Чаадаева обвинили в антипатриотизме. Признавая факт «преувеличения», он с достоинством отвечал своим критикам: «Я не научился любить свою родину с закрытыми глазами, с преклоненной головой, с запертыми устами. Я нахожу, что человек может быть полезен своей стране только в том случае, если ясно видит ее . я думаю, что время слепых влюбленностей прошло, что теперь мы прежде всего обязаны родине истиной. Я люблю мое отечество, как Петр Великий научил меня любить его… Я предпочитаю бичевать свою родину, предпочитаю огорчать ее, только бы её не обманывать».

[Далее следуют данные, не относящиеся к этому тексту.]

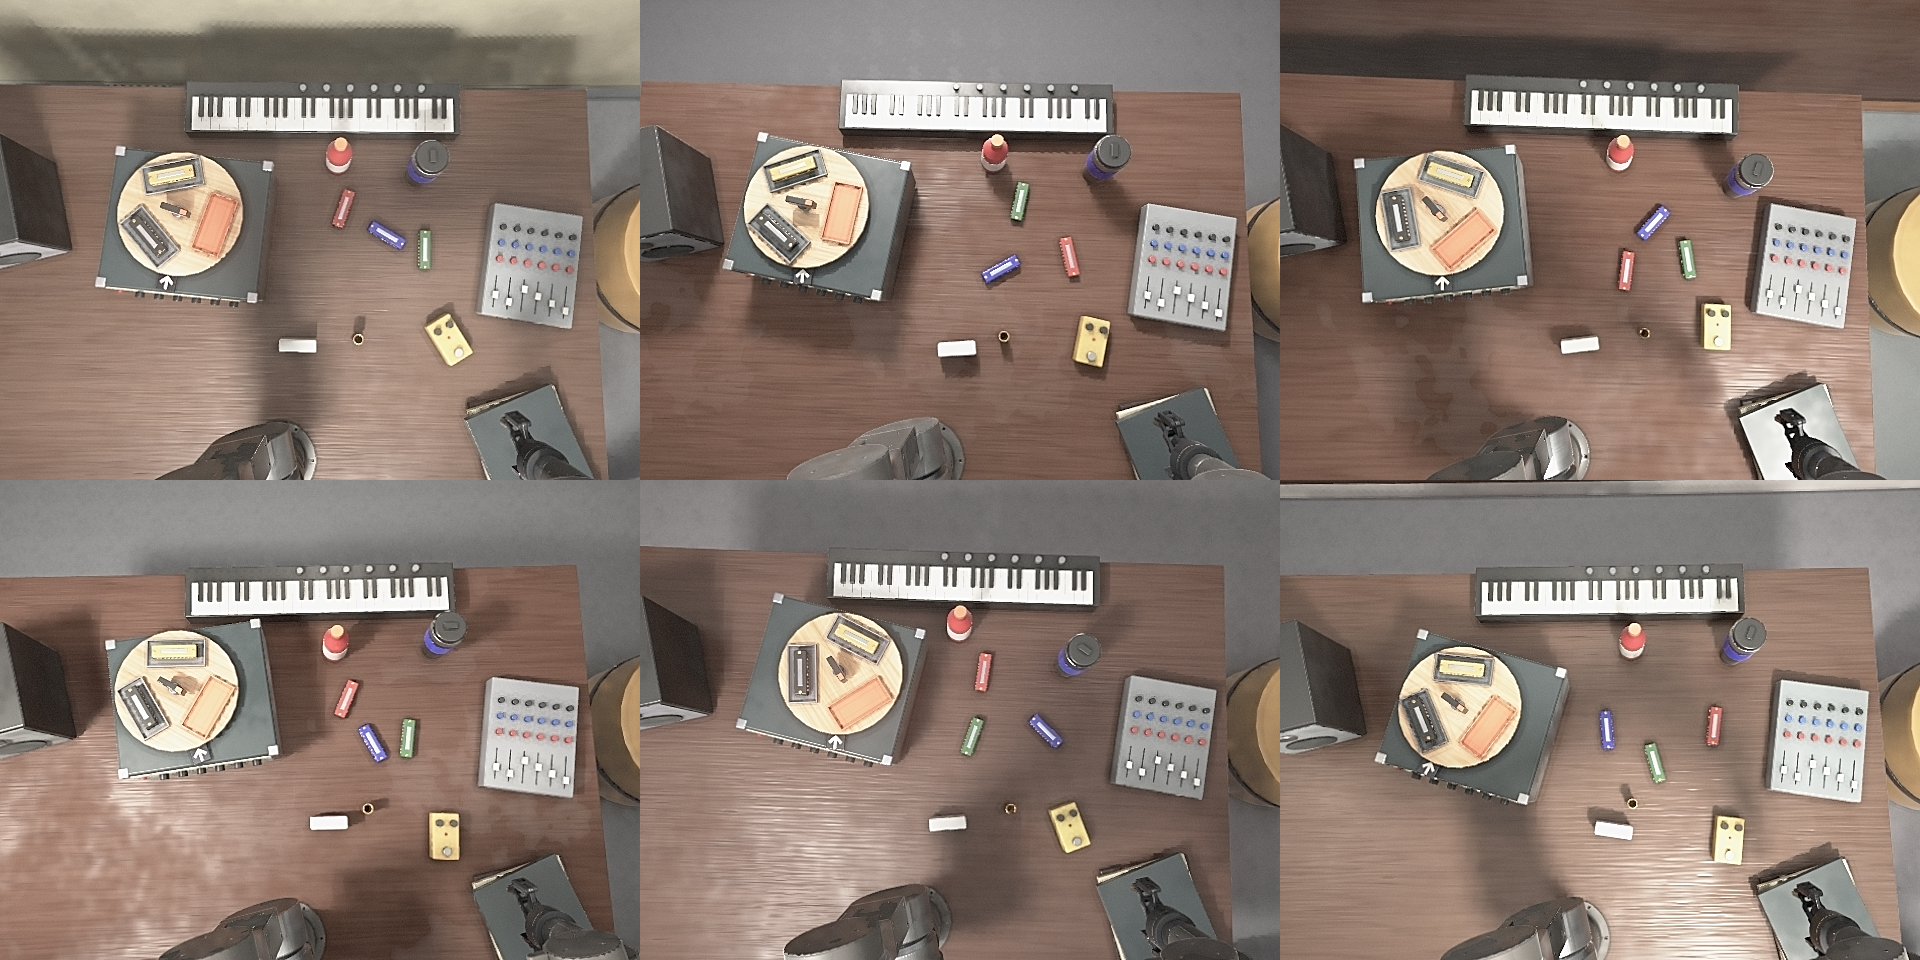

Впоследствии Чаадаев высказал и иную, более оптимистическую точку зрения относительно будущего России и её места в мировой цивилизации. Он сформулировал идею, ставшую программной для всех последующих философских и идейно-политических исканий русских мыслителей. Утверждению о том, что Россия обречена повторять путь, пройденный другими странами, Чаадаев противопоставил следующее суждение: «Я полагаю, что мы пришли после других для того, чтобы делать лучше их, чтобы не впадать в их ошибки, в их заблуждения и суеверия… Более того, у меня есть глубокое убеждение, что мы призваны решить большую часть проблемы социального порядка, завершить большую часть идей, возникших в старых обществах, ответить на важнейшие вопросы, какие занимают человечество».
Идеи Чаадаева обострили споры о прошлом и будущем России, происходившие в среде дворянской интеллигенции. Обсуждение исторических судеб страны породило в русской общественно-политической мысли два идейных направления, столкнувшихся между собой в непримиримом конфликте. Это были учения западников и славянофилов.